Такими же положительными оказались отзывы соседей и коммерсантов о семье Ларральде в целом. Старший брат, дон Пабло, участвовал во второй мировой войне в качестве волонтера на стороне союзников и после войны остался в Италии, где женился и работает механиком (Виа Гарибальди 26–8, Турин). Отец, покойный дон Анастасио Ларральде, до момента своей кончины в 1940 году занимал должность младшего бухгалтера в одном из агентств Государственной газовой компании, пользуясь репутацией честного и…»
Жерар пропустил перечисление заслуг покойного дона Анастасио, невнимательно пробежал список знакомств дона Эрменехильдо, взял письмо за уголок и сжег над пепельницей.
Он побродил по комнате, пальцем нарисовал рожицу на пыльной крышке телевизора и свалился на диван, сцепив кисти рук под головой и задумчиво насвистывая «На Авиньонском мосту».
Что ж, картина в общем ясна. Надо полагать, эти «колибри» слишком дорожат своей репутацией, чтобы морочить клиентам головы. Да и к тому же все это совпадает с его личным впечатлением. Трудно представить себе прохвоста с таким лицом…
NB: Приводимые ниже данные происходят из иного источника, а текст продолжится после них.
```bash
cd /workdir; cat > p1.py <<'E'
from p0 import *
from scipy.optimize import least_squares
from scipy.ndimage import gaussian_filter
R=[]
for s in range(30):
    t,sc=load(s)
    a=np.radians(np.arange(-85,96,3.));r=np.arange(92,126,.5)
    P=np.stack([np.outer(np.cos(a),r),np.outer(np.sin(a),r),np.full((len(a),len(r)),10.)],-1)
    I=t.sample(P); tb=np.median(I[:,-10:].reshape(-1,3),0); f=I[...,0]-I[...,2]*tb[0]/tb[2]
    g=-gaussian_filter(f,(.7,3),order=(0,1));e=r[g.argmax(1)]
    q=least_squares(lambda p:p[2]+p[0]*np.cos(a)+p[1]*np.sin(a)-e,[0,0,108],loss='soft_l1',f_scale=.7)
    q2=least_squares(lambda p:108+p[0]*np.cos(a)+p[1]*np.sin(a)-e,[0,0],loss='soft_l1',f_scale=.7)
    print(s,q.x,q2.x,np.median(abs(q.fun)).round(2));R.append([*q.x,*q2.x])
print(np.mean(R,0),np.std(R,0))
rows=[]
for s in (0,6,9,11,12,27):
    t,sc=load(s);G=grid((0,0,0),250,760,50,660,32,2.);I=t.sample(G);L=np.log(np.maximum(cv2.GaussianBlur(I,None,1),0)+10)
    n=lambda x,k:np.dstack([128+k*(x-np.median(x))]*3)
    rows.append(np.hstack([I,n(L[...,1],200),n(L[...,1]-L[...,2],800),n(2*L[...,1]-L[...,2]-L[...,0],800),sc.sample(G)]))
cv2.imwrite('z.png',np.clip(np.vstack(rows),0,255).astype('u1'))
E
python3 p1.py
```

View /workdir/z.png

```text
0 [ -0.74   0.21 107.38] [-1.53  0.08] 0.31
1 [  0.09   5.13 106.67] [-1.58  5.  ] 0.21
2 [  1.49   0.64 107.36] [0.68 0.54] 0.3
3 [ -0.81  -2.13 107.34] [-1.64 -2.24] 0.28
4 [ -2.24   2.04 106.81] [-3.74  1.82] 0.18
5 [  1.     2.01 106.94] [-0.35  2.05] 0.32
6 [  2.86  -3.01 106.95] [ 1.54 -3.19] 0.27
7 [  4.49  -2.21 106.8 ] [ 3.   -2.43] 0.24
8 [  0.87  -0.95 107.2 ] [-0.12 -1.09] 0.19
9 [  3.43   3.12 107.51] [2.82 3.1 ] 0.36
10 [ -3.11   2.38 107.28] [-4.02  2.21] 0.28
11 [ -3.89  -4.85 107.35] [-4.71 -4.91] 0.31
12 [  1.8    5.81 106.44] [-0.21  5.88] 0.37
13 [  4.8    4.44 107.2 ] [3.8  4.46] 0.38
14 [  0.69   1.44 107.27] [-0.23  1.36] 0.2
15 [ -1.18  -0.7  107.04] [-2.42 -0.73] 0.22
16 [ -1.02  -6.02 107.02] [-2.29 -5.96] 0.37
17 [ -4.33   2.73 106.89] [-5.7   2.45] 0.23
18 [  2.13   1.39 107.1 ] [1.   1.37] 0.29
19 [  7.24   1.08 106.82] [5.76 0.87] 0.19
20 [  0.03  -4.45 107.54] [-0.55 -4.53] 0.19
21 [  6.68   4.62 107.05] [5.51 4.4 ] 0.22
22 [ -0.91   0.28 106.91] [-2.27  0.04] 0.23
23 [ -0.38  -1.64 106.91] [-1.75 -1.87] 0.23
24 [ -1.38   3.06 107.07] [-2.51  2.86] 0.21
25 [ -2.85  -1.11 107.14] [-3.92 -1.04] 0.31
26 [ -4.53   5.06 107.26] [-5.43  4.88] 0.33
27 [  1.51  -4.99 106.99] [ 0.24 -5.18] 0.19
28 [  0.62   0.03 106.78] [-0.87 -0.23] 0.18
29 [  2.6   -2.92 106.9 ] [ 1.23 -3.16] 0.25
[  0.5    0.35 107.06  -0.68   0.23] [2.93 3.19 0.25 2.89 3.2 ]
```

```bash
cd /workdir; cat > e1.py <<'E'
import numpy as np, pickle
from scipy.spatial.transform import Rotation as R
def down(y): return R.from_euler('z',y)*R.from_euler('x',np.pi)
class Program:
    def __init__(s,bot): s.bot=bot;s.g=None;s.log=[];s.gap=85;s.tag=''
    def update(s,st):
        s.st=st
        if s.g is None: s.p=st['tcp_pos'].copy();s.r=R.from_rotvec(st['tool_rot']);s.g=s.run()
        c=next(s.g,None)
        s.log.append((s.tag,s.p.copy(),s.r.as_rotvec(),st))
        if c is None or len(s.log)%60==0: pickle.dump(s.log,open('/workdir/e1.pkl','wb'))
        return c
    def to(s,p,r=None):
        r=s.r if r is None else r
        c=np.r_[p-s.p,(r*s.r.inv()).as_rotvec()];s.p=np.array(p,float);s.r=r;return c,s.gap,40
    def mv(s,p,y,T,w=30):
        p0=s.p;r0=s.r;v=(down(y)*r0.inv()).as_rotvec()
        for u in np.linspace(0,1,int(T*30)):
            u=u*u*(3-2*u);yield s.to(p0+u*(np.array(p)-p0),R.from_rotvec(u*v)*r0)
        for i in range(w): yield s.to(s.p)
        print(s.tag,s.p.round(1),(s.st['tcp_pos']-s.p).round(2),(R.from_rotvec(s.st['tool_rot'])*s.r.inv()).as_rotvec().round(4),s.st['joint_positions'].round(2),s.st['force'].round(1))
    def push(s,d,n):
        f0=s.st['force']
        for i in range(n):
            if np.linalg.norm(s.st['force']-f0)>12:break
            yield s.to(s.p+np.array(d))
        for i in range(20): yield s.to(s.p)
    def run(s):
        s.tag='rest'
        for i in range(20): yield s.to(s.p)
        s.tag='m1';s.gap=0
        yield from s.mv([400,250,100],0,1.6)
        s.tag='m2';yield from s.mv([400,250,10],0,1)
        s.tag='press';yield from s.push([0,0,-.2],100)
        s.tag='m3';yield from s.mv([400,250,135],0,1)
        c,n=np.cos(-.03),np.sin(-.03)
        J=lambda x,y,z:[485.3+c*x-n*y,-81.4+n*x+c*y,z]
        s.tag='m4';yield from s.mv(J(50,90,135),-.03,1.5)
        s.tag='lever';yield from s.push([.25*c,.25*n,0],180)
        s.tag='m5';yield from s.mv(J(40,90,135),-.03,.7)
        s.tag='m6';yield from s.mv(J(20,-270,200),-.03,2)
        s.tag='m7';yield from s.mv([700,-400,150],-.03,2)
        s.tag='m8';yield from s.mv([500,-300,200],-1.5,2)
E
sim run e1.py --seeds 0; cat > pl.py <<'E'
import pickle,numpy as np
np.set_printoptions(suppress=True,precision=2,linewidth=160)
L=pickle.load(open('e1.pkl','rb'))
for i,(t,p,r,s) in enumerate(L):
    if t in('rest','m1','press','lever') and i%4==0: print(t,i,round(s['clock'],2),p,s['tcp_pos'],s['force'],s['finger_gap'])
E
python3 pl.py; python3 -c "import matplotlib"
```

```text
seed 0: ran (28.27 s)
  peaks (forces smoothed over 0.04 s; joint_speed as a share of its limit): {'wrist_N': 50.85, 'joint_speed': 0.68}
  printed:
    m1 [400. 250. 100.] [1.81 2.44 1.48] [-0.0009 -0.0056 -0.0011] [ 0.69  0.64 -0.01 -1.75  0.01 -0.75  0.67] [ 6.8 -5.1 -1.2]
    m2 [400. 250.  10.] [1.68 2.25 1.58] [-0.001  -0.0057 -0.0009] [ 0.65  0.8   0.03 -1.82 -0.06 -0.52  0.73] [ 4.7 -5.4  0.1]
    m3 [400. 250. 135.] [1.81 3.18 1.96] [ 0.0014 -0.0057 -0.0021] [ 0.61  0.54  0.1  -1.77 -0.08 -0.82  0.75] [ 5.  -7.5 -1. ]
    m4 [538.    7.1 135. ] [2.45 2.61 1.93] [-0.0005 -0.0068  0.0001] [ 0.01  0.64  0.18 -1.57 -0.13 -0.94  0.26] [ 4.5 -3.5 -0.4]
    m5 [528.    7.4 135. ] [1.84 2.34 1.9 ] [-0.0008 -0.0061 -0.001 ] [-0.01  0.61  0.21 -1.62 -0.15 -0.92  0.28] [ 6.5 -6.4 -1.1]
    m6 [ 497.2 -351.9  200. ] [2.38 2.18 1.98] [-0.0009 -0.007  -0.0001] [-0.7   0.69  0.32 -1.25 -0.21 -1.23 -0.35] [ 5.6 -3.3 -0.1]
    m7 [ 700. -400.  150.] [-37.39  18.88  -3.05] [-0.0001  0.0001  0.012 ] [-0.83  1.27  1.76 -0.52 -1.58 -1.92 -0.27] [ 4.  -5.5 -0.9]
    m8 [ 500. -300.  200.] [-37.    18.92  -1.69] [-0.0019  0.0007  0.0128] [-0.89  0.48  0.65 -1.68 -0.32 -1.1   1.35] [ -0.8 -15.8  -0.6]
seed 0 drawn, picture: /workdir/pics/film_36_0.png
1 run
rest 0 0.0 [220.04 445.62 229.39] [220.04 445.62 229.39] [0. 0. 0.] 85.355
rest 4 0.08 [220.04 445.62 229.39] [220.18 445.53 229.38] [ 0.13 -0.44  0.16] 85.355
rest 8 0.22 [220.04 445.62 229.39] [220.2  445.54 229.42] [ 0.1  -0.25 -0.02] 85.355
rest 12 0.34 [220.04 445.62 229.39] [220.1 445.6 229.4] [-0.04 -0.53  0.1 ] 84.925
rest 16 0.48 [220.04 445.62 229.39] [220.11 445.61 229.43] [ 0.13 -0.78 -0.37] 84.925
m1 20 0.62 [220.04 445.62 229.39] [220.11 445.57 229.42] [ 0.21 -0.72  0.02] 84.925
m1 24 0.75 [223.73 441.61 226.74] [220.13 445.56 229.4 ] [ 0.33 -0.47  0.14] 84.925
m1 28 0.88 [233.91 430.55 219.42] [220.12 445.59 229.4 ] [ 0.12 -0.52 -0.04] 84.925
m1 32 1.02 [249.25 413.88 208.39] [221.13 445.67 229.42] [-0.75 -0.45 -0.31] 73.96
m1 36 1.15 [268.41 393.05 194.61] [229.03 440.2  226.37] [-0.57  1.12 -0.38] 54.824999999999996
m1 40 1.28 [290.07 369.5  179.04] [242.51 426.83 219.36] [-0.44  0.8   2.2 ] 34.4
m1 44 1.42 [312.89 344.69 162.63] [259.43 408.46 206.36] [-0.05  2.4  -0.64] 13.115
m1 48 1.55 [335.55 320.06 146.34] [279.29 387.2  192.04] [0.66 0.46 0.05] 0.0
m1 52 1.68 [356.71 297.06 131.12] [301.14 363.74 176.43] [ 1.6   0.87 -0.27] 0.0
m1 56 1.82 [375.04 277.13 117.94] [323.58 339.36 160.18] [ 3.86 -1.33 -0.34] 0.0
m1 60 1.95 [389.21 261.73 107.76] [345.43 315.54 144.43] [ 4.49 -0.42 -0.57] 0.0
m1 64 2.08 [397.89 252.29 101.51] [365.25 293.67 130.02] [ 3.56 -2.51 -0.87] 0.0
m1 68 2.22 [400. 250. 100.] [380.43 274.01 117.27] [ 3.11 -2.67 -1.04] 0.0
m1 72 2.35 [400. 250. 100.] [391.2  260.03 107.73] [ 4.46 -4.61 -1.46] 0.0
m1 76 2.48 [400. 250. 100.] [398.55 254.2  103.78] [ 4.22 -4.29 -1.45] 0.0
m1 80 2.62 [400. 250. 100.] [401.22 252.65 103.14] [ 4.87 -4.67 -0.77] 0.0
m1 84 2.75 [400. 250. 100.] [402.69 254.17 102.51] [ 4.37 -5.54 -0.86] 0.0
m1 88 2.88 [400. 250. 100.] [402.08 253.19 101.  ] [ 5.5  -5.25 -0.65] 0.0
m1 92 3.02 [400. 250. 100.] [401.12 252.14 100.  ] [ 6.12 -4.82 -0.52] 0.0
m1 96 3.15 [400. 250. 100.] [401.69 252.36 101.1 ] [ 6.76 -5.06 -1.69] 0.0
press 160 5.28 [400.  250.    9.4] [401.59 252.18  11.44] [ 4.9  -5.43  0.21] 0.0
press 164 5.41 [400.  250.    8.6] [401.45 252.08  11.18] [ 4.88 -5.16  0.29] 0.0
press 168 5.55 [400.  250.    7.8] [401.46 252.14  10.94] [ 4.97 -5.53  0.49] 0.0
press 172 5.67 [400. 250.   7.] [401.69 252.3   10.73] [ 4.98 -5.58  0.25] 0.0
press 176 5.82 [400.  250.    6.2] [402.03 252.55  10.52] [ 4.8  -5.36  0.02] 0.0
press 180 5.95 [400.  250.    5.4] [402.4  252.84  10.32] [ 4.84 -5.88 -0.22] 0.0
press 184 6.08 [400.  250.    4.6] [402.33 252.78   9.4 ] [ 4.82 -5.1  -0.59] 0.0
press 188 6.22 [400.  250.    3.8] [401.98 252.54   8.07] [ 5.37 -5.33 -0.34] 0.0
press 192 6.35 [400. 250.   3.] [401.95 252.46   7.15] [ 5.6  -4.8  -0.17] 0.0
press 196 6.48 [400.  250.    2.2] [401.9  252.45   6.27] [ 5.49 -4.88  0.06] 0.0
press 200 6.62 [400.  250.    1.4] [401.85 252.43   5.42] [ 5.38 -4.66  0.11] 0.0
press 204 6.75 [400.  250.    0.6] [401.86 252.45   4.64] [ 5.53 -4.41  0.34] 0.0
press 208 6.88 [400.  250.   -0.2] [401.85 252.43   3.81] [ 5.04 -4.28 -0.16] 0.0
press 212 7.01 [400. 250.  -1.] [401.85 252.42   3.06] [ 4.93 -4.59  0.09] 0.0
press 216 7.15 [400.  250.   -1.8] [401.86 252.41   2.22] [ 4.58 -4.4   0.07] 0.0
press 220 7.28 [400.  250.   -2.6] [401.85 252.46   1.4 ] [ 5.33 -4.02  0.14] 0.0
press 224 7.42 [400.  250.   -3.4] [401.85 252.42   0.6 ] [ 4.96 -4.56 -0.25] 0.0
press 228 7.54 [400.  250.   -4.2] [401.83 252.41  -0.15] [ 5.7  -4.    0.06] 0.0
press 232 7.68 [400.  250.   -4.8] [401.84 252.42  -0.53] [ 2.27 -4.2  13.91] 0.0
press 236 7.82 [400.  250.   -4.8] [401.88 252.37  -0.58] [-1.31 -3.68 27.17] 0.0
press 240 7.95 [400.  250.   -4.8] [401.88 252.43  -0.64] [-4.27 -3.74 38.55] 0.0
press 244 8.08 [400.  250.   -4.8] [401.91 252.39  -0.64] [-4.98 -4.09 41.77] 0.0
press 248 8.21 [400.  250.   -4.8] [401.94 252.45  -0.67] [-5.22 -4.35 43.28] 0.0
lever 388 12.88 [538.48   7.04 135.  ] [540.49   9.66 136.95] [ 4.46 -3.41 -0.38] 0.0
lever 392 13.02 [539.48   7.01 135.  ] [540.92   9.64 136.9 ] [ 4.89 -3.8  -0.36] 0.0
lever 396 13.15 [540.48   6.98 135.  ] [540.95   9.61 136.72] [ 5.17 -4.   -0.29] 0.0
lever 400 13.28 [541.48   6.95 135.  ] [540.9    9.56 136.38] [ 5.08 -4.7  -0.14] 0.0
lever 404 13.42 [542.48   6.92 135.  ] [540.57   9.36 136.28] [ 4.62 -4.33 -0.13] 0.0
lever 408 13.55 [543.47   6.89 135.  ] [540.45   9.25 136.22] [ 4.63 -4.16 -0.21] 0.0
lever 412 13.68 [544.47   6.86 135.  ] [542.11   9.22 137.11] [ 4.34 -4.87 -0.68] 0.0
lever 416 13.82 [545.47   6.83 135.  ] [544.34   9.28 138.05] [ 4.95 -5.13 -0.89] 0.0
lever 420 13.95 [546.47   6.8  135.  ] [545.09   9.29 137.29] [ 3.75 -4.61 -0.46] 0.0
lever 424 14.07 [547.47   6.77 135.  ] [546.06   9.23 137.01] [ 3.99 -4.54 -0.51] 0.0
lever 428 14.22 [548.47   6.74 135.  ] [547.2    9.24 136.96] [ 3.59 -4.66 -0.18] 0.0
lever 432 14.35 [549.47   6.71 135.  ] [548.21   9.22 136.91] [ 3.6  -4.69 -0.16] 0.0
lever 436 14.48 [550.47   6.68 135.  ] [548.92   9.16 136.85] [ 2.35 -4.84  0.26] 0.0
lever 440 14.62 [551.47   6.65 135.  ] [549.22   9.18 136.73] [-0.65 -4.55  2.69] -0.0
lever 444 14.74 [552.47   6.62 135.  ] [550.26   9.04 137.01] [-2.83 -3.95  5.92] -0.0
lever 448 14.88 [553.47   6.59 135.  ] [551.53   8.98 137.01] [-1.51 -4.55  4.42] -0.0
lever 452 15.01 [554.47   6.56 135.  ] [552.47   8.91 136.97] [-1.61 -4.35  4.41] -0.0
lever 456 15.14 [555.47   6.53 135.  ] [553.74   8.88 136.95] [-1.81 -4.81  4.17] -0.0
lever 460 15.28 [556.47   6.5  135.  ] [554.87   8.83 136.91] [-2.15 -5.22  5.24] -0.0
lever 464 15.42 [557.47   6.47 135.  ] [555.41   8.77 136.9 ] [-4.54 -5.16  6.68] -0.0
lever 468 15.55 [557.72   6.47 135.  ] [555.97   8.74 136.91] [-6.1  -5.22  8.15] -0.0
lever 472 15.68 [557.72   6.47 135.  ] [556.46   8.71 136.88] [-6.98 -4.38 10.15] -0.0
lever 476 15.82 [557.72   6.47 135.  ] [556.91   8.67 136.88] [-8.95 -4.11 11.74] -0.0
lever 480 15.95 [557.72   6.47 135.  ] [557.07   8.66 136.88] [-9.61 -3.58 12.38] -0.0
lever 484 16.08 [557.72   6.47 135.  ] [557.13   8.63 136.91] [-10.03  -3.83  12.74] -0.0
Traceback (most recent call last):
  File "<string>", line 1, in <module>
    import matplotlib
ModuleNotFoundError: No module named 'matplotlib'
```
Уставясь неподвижным взглядом в потолок, он долго лежал не шевелясь, равнодушно перебирая в памяти обрывки воспоминаний. Характерный, всегда почему-то отдающий мылом, запах парижского метро. Стремительное мелькание реклам за окном вагона — «Дюбо — Дюбон — Дюбоннэ, Дюбо — Дюбон…» Загорелые ноги Дезире на пляже Жюан-ле-Пен с присохшими к коже песчинками и крошечными ракушками. Изъеденная столетиями поверхность выветрившегося серого камня на верхней галерее Нотр-Дам. Веселый толстяк марселец — буфетчик из третьего класса пакетбота «Груа». Неправдоподобные закаты над Южной Атлантикой. Танки дивизии Леклерка, утопающие в грязи на размытых осенними дождями полях под Страсбургом. Похожий на Клемансо старик Пьер, макизар, умерший в госпитале. Белые флаги среди развалин прирейнских городков. Ослепительная улыбка какой-то мулатки в порту Рио и зеленые зерна кофе, хрустящие под ногами на мостовых Сантоса…
Когда онемели закинутые под голову руки, Жерар повернулся на бок и закрыл глаза. Все это хорошо, но нужно решать, как быть дальше — с Элен, с этим мальчишкой Ларральде. Решать? Или предоставить решение им самим, вернее — ей? Это было бы, разумеется, самое правильное… Но как это сделать?
Не скажешь же ей прямо: «Послушай, шери, я никакого счастья дать тебе не могу, поэтому присмотрись получше к этому молодому тубибу…»
Около двух часов Жерар отправился обедать. Погода была прохладная, пасмурная, после вчерашней неистовой жары видеть серенькое, напоминающее Европу небо было особенно отрадно.